Dogberry has appeared in the pages of Police magazine for decades and is one of the most well-read sections of the magazine, with police officers swapping humorous stories of The Job.

Clive Chamberlain, chair of Dorset Police Federation, also pens the monthly Sidelines column in the magazine and often uses humorous anecdotes as a way to convey a more serious message. In relation to using laughter as the ‘best medicine’ for dealing with difficult situations, he says: “Is it a good or bad thing? I don’t know. I suppose it’s good in that it will help someone through an incident without going to pieces, it helps to deflect real feelings – but that’s good as long as at some point in the day you are able to download, share and acknowledge what you really feel with someone else.

“To continually deflect true emotion is ultimately bad… and can result in all sorts of mental health and other problems. I nearly drank myself to death and know others who still are.

“Ultimately police and emergency service workers are human, prick us and we bleed – we also have feelings. Many of us are not comfortable with acknowledging those emotions but it’s important to remember that big girls and boys do sometimes need to cry!

Police officer turned stand-up comedian Alfie MoorePolice officer turned stand-up comedian Alfie Moore believes the black humour prevalent in the job can be found in many situations where a ‘you and them’ scenario exists Alfie Moore is a police sergeant turned stand-up comedian, who has appeared in his own show, I Predicted a Riot, and has appeared at the Edinburgh Fringe. He uses some of what he has experienced and observed as a police officer in his routine.

He says: “It’s not, in my view, exclusive to 999 services or even colleagues. I think any situation where there is a ‘you and them’ scenario it’s prevalent – for example, in schools, among teenagers, shop floor workers, the military, prisons and so on. The more difficult the circumstances and conditions, the greater the need for a sub-culture.

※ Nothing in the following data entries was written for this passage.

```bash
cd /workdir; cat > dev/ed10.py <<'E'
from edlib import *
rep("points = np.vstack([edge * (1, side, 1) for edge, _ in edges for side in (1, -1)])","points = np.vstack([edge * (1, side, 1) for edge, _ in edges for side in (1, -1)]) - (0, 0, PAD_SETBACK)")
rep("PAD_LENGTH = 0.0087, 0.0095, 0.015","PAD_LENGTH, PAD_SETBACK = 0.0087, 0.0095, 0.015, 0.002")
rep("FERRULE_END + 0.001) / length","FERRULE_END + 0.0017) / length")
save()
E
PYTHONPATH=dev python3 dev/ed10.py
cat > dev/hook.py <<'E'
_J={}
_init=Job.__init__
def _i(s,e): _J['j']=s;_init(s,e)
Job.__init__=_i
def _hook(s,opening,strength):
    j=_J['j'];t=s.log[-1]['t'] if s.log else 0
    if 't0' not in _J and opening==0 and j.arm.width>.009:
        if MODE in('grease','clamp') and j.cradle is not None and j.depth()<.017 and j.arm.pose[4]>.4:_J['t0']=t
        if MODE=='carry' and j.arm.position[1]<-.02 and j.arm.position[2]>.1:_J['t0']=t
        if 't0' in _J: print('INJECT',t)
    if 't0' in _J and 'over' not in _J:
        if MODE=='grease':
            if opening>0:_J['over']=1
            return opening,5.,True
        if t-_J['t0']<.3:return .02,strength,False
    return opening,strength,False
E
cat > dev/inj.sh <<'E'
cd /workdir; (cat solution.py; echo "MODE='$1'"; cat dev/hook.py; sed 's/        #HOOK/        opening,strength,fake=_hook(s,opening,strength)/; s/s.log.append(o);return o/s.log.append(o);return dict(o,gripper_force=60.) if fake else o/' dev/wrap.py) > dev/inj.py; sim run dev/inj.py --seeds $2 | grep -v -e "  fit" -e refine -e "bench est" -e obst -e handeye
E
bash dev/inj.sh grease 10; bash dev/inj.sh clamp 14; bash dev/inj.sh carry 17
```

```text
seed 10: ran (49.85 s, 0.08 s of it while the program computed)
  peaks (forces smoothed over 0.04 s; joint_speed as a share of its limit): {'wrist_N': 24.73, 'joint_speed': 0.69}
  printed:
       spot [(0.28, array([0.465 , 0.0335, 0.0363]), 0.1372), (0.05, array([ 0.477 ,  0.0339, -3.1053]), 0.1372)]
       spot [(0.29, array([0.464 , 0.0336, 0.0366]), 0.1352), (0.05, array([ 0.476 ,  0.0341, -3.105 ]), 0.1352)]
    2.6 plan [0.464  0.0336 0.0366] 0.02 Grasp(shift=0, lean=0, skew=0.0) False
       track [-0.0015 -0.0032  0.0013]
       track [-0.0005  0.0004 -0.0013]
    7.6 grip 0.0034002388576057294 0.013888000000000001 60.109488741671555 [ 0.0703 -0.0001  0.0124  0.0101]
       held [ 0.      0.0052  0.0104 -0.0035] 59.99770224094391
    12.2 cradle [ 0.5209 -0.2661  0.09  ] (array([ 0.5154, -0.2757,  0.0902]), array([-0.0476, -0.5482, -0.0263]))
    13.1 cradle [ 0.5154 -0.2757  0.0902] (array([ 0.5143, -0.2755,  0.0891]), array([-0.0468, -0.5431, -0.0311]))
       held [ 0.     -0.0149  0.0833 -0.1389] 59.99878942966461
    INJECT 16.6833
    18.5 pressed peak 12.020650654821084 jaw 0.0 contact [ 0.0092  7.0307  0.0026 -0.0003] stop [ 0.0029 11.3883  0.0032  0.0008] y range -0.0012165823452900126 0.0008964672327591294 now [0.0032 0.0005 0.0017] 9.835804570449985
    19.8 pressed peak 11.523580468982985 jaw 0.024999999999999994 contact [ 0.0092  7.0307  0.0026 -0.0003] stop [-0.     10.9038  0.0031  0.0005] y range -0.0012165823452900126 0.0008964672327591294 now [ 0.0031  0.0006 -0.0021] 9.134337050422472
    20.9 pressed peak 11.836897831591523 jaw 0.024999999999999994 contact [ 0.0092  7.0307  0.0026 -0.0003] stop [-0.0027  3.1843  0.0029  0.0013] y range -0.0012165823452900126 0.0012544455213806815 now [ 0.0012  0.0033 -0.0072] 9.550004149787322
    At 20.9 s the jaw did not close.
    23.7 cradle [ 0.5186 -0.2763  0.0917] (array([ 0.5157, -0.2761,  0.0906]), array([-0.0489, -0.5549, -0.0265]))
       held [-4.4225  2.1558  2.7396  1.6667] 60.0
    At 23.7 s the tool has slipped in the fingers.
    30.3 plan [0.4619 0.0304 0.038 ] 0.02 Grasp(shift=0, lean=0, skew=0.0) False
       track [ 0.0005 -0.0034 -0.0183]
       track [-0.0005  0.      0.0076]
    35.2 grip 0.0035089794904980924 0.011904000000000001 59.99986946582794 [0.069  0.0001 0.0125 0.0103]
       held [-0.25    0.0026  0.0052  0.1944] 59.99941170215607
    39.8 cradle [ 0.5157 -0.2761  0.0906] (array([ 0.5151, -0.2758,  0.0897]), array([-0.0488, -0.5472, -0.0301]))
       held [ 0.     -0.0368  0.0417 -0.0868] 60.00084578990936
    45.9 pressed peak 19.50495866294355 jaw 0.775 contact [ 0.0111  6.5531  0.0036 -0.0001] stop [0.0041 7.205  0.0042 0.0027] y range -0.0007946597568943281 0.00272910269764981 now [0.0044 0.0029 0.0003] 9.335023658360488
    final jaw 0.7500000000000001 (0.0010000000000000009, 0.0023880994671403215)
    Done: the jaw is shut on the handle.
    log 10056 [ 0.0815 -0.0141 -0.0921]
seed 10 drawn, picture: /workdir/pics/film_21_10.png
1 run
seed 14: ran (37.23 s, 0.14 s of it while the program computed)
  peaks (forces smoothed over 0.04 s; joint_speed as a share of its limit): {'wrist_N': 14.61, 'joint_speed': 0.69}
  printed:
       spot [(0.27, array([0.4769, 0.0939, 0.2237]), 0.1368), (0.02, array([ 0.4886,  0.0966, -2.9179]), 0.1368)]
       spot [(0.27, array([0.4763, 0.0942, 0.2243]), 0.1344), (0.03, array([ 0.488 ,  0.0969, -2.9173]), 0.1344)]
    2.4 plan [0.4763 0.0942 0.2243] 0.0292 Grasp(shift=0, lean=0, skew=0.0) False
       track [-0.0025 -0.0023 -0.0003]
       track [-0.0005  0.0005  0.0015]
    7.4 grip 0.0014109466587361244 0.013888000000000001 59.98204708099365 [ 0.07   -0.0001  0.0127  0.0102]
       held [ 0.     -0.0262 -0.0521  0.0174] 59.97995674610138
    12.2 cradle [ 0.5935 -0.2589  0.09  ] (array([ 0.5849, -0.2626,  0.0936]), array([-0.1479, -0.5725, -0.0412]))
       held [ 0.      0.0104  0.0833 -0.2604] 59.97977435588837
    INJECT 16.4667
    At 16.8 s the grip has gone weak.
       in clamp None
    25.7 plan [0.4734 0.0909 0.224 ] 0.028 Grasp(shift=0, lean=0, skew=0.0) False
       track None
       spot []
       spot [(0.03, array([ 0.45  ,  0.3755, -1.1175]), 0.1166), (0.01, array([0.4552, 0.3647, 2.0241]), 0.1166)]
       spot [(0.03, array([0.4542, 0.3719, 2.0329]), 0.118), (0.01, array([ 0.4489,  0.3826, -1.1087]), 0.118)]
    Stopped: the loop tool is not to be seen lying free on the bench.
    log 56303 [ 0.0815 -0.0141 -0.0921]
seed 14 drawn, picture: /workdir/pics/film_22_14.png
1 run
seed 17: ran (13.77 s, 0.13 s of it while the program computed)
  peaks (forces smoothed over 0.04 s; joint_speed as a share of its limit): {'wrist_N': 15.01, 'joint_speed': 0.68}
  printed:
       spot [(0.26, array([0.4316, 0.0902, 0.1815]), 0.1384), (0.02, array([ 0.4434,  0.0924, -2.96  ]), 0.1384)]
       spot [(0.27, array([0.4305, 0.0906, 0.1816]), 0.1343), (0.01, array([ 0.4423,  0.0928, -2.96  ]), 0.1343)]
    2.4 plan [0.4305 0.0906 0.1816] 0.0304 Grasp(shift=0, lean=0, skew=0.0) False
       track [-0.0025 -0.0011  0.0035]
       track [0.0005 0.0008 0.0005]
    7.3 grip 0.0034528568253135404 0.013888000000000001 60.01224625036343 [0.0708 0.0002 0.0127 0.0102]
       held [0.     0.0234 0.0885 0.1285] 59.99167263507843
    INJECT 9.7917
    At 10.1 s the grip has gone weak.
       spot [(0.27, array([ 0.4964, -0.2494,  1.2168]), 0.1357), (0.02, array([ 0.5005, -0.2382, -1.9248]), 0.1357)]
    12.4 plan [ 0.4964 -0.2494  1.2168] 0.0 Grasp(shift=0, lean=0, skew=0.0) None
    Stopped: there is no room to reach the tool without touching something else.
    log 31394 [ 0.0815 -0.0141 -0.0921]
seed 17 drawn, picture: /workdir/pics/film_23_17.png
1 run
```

“I would say it is more prevalent in 999 and military services than other jobs because of the very testing emotional demands of dealing with the terrible incidents they have to face.”
In one scenario he recalls a horrifying incident where they discovered a disembodied head on a riverbank, only to be asked by a police operator: “Is he still breathing?”

Journalist Steve Bennett, editor for comedy website Chortle, said of the stand-up routine: “His closing story, about a disembodied head that showed up on a riverbank, is a brilliantly funny yarn full of slapstick and the grim humour that comes from the conflict between the unyielding organisational bureaucracy of the police and the ‘seen-it-all-before’ officers actually on the ground.”

Dr Charman said in her research that there is effectively a mutually defined ‘joke book’ written for and by members of the emergency services which reinforces a combined cultural identity; acts as glue in a way outsiders might see as trivial; helps build a strong reliance on each other’s skills and qualities in difficult situations; and fosters a strong degree of trust and rapport.

The research is published in the International Journal of Sociology and Social Policy.